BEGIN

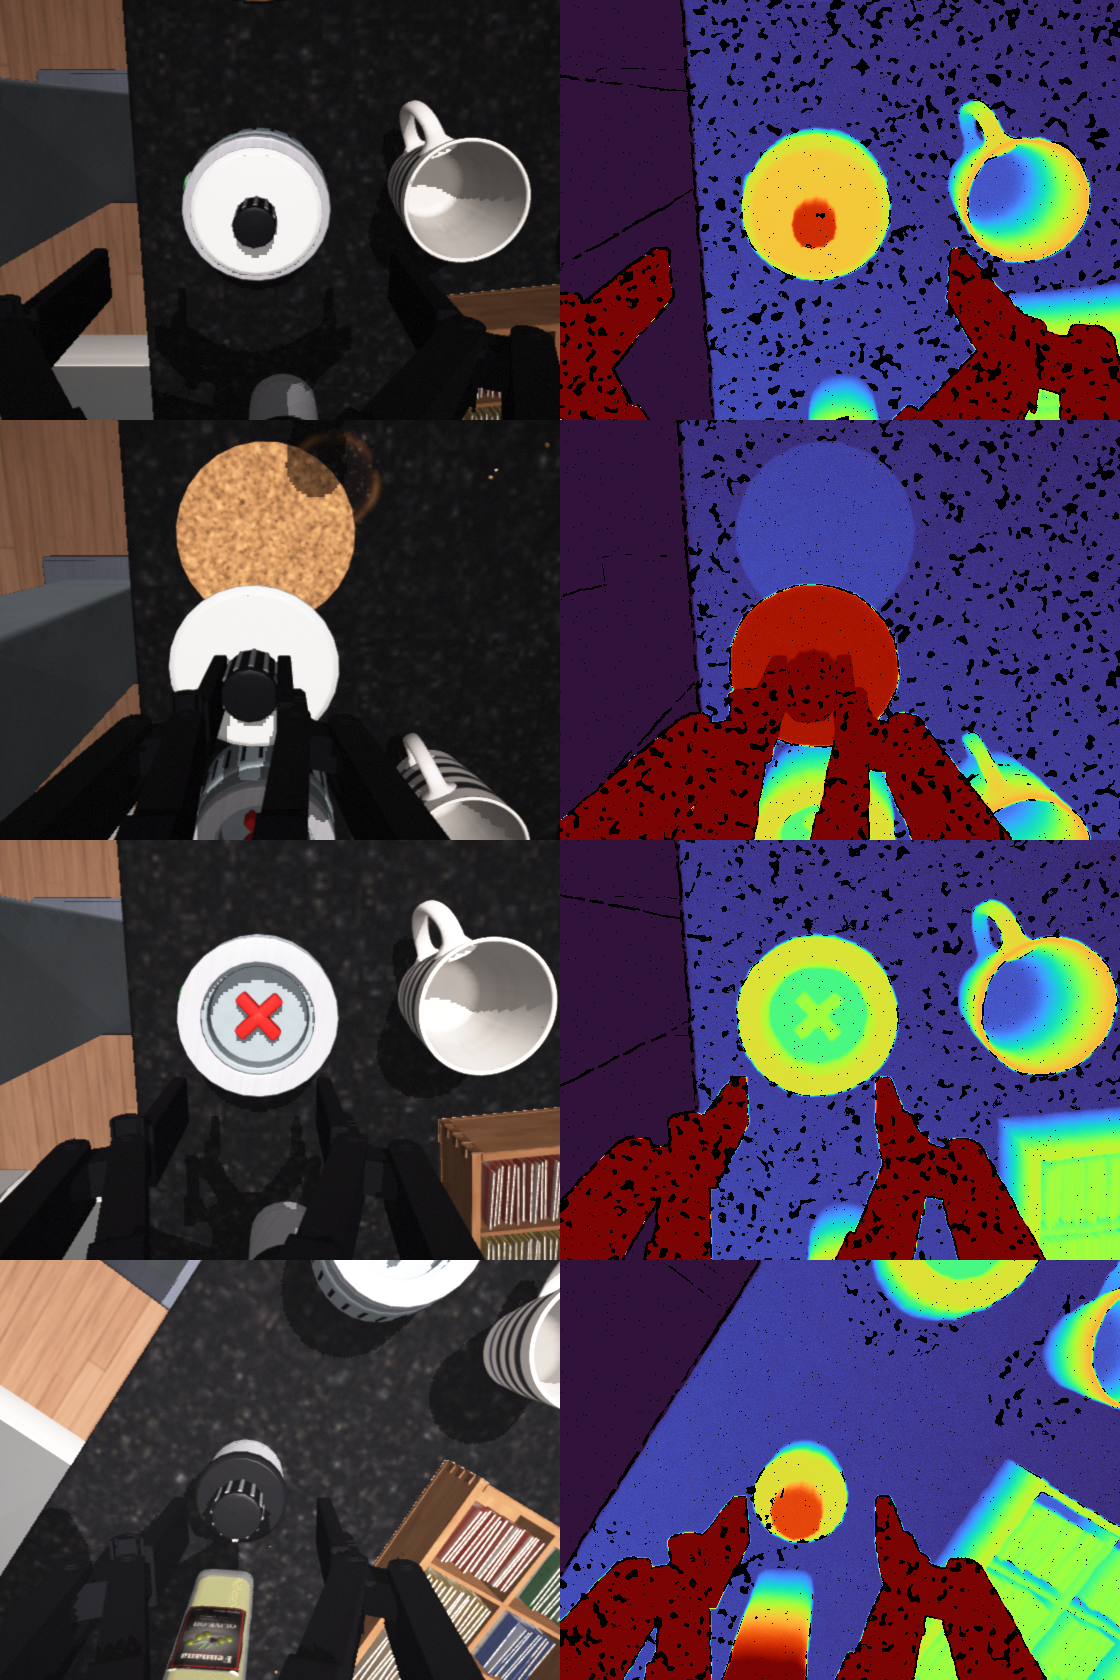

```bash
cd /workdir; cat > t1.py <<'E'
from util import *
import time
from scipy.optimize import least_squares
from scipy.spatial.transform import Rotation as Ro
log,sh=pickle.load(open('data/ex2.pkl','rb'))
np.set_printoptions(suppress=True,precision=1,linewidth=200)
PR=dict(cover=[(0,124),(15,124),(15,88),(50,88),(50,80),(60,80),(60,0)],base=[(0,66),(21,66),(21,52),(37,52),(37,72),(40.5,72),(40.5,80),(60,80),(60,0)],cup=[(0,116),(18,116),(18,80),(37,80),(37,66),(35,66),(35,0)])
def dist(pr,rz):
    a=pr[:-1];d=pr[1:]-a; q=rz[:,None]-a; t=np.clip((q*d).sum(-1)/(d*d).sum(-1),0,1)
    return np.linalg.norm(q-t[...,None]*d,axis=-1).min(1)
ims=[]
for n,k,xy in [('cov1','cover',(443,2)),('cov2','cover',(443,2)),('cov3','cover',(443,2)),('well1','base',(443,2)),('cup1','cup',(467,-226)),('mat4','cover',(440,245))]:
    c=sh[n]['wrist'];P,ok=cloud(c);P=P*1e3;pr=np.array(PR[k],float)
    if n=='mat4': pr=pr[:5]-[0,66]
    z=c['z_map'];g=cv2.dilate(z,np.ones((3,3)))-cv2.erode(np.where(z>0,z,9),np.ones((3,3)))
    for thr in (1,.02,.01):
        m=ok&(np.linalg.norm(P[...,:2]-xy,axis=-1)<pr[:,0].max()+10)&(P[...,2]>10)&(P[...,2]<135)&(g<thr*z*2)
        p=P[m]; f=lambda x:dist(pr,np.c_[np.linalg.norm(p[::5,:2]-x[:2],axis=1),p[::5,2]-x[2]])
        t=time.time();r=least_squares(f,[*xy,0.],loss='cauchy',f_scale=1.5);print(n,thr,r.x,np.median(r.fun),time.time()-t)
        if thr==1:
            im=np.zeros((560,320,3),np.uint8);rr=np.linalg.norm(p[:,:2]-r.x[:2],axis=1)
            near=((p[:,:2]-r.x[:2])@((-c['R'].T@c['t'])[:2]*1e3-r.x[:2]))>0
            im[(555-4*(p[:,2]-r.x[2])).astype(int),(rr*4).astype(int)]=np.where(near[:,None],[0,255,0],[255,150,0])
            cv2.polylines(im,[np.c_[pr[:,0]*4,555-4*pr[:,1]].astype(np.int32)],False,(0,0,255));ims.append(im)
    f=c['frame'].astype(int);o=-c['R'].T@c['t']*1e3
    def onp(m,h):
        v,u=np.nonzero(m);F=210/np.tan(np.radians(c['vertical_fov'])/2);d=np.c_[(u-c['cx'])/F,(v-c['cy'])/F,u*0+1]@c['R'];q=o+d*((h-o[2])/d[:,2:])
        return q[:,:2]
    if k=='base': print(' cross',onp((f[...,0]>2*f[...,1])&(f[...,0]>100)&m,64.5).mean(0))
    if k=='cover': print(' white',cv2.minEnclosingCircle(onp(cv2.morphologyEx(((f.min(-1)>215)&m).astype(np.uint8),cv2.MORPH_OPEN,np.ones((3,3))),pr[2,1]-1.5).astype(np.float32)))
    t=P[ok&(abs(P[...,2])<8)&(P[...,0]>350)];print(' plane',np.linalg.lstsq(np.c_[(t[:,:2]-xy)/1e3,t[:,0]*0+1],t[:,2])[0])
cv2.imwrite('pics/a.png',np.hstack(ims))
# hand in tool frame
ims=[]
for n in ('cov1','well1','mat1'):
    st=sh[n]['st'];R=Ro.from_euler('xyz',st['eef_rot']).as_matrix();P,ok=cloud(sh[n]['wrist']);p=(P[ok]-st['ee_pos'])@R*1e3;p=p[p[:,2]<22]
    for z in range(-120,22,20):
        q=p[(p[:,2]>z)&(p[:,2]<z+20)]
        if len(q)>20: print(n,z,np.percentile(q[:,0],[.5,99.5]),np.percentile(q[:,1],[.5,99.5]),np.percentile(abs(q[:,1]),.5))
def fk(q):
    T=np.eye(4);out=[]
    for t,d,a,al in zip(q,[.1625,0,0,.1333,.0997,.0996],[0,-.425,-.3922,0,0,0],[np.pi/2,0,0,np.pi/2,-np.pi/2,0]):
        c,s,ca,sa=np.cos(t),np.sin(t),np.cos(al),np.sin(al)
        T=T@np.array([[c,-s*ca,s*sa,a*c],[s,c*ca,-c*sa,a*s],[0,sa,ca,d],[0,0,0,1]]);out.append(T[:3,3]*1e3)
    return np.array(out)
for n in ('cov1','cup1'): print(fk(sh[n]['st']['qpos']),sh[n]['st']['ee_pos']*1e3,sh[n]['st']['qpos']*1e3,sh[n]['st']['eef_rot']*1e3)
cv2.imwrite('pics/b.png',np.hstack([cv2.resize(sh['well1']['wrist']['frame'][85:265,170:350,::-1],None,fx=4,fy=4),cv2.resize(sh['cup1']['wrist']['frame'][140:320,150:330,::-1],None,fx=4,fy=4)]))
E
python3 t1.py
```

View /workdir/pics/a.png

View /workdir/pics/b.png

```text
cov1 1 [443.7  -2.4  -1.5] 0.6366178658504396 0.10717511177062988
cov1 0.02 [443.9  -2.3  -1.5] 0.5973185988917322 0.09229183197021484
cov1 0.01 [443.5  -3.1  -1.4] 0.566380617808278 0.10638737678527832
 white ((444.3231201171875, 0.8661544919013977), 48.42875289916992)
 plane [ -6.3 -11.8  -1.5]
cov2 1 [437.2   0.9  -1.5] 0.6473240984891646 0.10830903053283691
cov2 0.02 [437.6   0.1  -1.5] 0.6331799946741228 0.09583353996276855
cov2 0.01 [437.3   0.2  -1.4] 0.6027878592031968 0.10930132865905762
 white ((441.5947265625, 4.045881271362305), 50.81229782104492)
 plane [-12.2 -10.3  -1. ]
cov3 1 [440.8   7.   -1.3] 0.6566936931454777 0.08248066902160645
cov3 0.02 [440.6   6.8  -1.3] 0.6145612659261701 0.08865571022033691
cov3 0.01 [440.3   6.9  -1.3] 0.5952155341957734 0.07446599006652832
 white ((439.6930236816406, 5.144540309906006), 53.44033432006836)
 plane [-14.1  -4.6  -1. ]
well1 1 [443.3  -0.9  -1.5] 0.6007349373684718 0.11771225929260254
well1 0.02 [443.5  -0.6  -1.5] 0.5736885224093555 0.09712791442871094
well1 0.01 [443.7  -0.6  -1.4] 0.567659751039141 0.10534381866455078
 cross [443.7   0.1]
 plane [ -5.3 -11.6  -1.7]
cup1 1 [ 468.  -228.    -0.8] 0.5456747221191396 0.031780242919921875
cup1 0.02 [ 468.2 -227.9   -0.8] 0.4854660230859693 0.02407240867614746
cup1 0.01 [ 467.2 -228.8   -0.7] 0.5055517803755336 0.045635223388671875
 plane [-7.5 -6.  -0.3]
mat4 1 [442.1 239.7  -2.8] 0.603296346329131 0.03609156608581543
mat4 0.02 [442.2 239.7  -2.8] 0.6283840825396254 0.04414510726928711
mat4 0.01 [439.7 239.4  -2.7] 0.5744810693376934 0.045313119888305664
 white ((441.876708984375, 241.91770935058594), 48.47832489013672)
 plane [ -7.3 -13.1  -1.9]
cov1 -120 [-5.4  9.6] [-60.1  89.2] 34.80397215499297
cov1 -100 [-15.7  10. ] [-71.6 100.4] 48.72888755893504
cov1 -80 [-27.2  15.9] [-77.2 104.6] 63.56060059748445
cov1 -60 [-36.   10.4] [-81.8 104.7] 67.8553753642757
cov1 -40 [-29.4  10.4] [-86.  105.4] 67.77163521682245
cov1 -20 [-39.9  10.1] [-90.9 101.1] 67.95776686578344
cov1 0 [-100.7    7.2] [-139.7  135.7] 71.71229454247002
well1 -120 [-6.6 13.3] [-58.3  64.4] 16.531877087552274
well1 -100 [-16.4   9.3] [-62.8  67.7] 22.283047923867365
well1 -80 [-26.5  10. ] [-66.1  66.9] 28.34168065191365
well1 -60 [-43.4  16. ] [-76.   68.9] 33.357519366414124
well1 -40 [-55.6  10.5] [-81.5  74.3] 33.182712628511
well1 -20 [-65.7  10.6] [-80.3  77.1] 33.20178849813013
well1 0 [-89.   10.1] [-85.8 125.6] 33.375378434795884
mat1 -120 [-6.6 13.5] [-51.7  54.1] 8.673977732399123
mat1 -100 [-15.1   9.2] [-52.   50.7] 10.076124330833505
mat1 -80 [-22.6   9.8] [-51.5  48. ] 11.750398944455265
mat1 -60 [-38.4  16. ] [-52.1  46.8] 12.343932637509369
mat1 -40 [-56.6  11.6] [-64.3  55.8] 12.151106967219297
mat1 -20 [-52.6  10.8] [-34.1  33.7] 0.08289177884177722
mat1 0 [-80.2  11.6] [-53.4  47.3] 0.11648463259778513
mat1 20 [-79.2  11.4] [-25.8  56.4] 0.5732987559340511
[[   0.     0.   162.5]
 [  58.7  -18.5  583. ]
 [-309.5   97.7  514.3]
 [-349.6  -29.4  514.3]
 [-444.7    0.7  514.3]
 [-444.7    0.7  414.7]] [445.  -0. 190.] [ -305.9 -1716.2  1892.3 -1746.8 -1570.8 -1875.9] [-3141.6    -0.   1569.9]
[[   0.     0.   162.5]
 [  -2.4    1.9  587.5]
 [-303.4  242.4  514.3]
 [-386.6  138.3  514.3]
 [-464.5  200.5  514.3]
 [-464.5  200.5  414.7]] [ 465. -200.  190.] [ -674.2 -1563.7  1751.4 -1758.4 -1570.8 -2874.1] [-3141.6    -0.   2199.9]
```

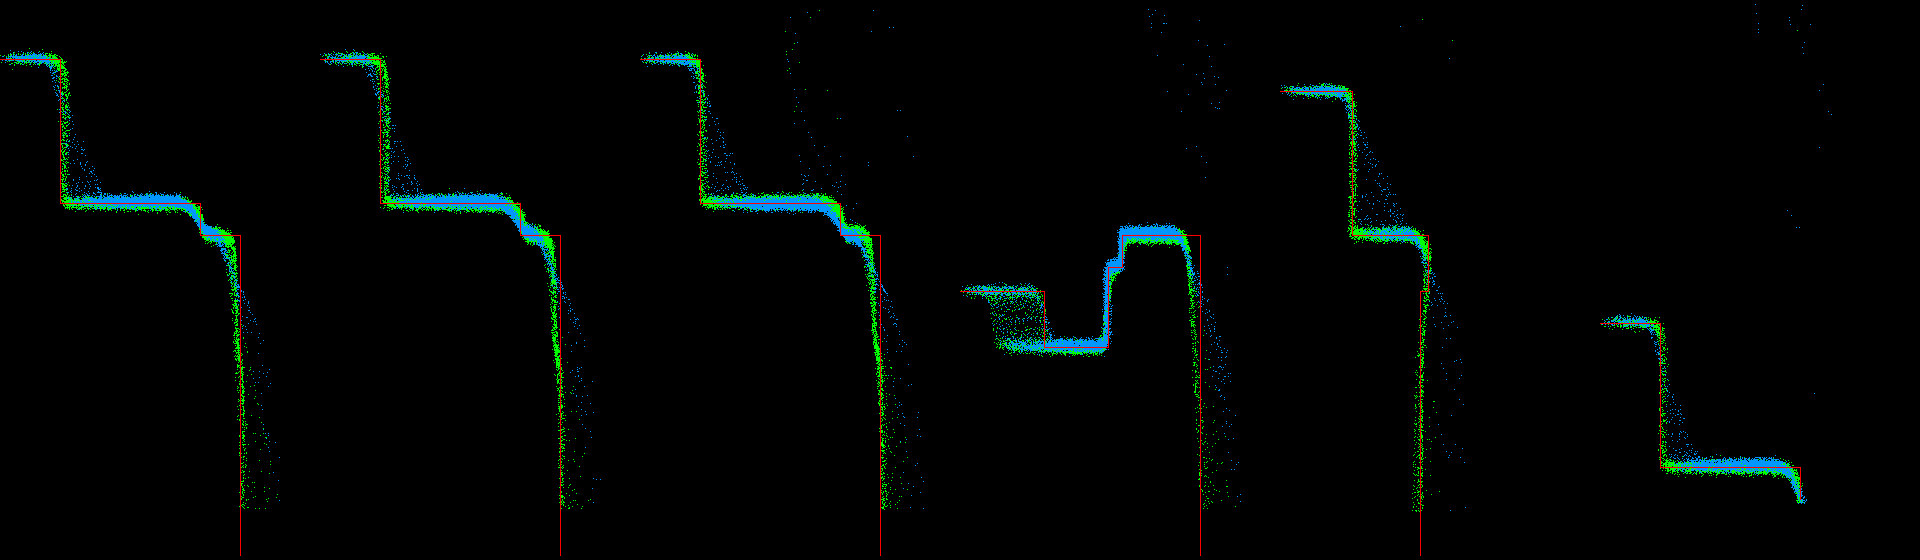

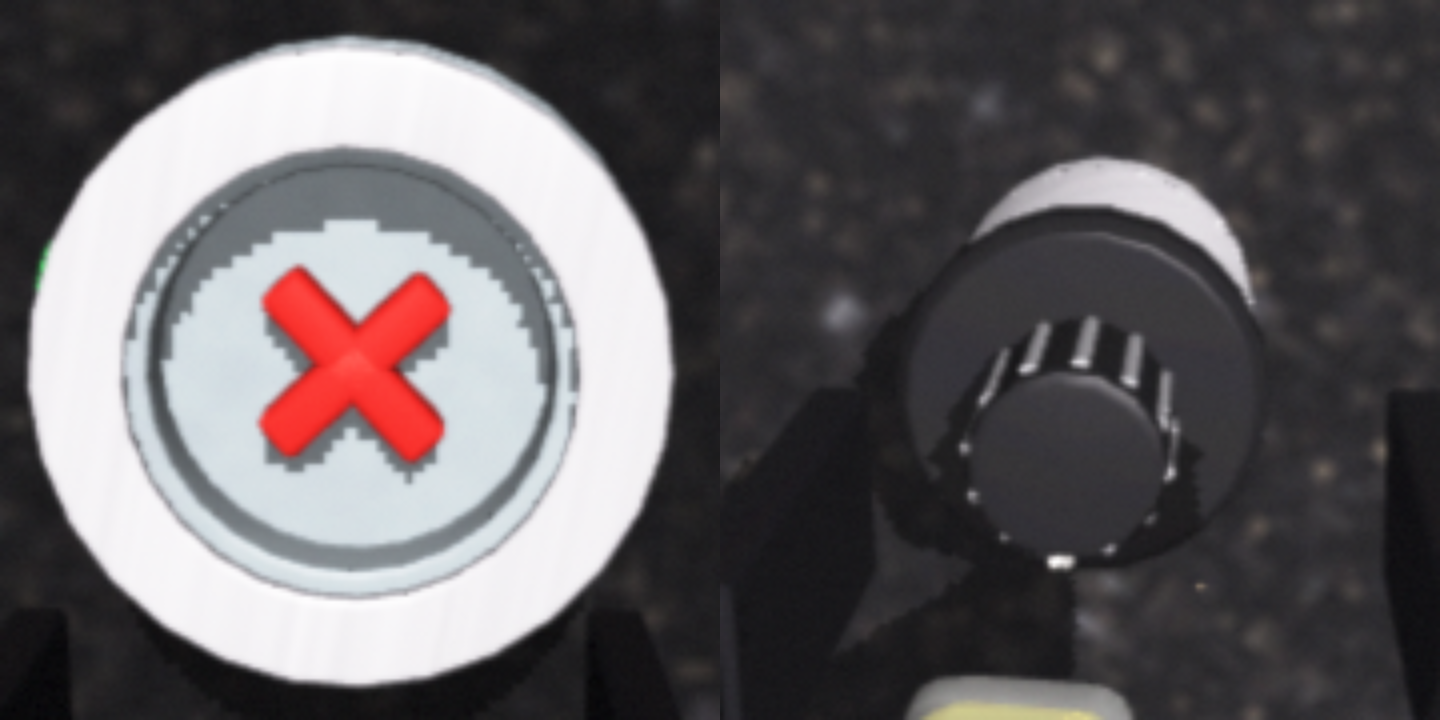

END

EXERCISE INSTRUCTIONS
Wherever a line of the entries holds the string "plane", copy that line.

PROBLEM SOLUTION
    t=P[ok&(abs(P[...,2])<8)&(P[...,0]>350)];print(' plane',np.linalg.lstsq(np.c_[(t[:,:2]-xy)/1e3,t[:,0]*0+1],t[:,2])[0])
 plane [ -6.3 -11.8  -1.5]
 plane [-12.2 -10.3  -1. ]
 plane [-14.1  -4.6  -1. ]
 plane [ -5.3 -11.6  -1.7]
 plane [-7.5 -6.  -0.3]
 plane [ -7.3 -13.1  -1.9]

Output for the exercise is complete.